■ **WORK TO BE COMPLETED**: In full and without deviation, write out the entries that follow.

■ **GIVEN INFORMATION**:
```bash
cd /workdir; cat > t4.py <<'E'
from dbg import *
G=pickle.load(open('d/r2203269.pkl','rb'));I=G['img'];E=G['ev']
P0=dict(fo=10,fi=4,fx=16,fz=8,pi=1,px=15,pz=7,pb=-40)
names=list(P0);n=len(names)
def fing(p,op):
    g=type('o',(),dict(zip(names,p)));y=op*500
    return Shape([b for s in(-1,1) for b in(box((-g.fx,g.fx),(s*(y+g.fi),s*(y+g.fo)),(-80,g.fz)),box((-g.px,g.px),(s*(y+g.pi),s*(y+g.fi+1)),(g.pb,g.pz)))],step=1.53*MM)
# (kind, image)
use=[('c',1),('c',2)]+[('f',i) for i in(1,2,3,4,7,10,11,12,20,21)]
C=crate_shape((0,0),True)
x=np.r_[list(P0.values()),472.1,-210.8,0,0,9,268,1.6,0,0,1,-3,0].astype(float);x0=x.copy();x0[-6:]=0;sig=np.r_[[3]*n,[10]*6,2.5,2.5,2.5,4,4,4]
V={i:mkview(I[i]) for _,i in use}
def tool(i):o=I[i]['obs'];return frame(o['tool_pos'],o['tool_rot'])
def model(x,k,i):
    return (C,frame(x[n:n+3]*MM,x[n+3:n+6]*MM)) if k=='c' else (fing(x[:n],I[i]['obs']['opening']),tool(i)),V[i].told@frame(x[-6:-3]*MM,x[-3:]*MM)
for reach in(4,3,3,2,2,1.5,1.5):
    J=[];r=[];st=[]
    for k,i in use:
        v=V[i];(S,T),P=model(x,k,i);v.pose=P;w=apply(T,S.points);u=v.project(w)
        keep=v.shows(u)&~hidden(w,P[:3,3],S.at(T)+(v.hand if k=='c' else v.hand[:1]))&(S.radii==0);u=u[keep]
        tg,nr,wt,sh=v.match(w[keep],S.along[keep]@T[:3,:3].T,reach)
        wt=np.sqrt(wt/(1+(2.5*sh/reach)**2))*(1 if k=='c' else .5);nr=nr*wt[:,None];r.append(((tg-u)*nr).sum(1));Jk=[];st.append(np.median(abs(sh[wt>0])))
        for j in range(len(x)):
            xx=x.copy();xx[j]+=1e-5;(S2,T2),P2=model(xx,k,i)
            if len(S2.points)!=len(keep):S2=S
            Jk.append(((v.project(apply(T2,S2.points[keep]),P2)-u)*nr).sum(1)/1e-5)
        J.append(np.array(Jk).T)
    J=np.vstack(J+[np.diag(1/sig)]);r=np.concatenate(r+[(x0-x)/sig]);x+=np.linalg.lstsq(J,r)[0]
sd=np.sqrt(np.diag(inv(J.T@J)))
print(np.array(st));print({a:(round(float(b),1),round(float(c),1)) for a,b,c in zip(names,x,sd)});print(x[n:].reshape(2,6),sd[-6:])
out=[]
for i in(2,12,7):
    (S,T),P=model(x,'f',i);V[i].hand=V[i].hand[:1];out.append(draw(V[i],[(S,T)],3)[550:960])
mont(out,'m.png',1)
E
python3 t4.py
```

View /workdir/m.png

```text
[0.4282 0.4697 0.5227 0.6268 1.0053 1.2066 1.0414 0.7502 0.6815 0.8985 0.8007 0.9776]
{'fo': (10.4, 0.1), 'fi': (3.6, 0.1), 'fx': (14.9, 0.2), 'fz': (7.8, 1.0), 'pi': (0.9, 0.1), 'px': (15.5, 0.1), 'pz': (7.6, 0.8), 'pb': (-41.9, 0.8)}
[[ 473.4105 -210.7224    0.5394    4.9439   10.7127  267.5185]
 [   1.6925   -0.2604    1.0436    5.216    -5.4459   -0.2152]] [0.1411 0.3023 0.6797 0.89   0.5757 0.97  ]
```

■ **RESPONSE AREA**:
```bash
cd /workdir; cat > t4.py <<'E'
from dbg import *
G=pickle.load(open('d/r2203269.pkl','rb'));I=G['img'];E=G['ev']
P0=dict(fo=10,fi=4,fx=16,fz=8,pi=1,px=15,pz=7,pb=-40)
names=list(P0);n=len(names)
def fing(p,op):
    g=type('o',(),dict(zip(names,p)));y=op*500
    return Shape([b for s in(-1,1) for b in(box((-g.fx,g.fx),(s*(y+g.fi),s*(y+g.fo)),(-80,g.fz)),box((-g.px,g.px),(s*(y+g.pi),s*(y+g.fi+1)),(g.pb,g.pz)))],step=1.53*MM)
# (kind, image)
use=[('c',1),('c',2)]+[('f',i) for i in(1,2,3,4,7,10,11,12,20,21)]
C=crate_shape((0,0),True)
x=np.r_[list(P0.values()),472.1,-210.8,0,0,9,268,1.6,0,0,1,-3,0].astype(float);x0=x.copy();x0[-6:]=0;sig=np.r_[[3]*n,[10]*6,2.5,2.5,2.5,4,4,4]
V={i:mkview(I[i]) for _,i in use}
def tool(i):o=I[i]['obs'];return frame(o['tool_pos'],o['tool_rot'])
def model(x,k,i):
    return (C,frame(x[n:n+3]*MM,x[n+3:n+6]*MM)) if k=='c' else (fing(x[:n],I[i]['obs']['opening']),tool(i)),V[i].told@frame(x[-6:-3]*MM,x[-3:]*MM)
for reach in(4,3,3,2,2,1.5,1.5):
    J=[];r=[];st=[]
    for k,i in use:
        v=V[i];(S,T),P=model(x,k,i);v.pose=P;w=apply(T,S.points);u=v.project(w)
        keep=v.shows(u)&~hidden(w,P[:3,3],S.at(T)+(v.hand if k=='c' else v.hand[:1]))&(S.radii==0);u=u[keep]
        tg,nr,wt,sh=v.match(w[keep],S.along[keep]@T[:3,:3].T,reach)
        wt=np.sqrt(wt/(1+(2.5*sh/reach)**2))*(1 if k=='c' else .5);nr=nr*wt[:,None];r.append(((tg-u)*nr).sum(1));Jk=[];st.append(np.median(abs(sh[wt>0])))
        for j in range(len(x)):
            xx=x.copy();xx[j]+=1e-5;(S2,T2),P2=model(xx,k,i)
            if len(S2.points)!=len(keep):S2=S
            Jk.append(((v.project(apply(T2,S2.points[keep]),P2)-u)*nr).sum(1)/1e-5)
        J.append(np.array(Jk).T)
    J=np.vstack(J+[np.diag(1/sig)]);r=np.concatenate(r+[(x0-x)/sig]);x+=np.linalg.lstsq(J,r)[0]
sd=np.sqrt(np.diag(inv(J.T@J)))
print(np.array(st));print({a:(round(float(b),1),round(float(c),1)) for a,b,c in zip(names,x,sd)});print(x[n:].reshape(2,6),sd[-6:])
out=[]
for i in(2,12,7):
    (S,T),P=model(x,'f',i);V[i].hand=V[i].hand[:1];out.append(draw(V[i],[(S,T)],3)[550:960])
mont(out,'m.png',1)
E
python3 t4.py
```

View /workdir/m.png

```text
[0.4282 0.4697 0.5227 0.6268 1.0053 1.2066 1.0414 0.7502 0.6815 0.8985 0.8007 0.9776]
{'fo': (10.4, 0.1), 'fi': (3.6, 0.1), 'fx': (14.9, 0.2), 'fz': (7.8, 1.0), 'pi': (0.9, 0.1), 'px': (15.5, 0.1), 'pz': (7.6, 0.8), 'pb': (-41.9, 0.8)}
[[ 473.4105 -210.7224    0.5394    4.9439   10.7127  267.5185]
 [   1.6925   -0.2604    1.0436    5.216    -5.4459   -0.2152]] [0.1411 0.3023 0.6797 0.89   0.5757 0.97  ]
```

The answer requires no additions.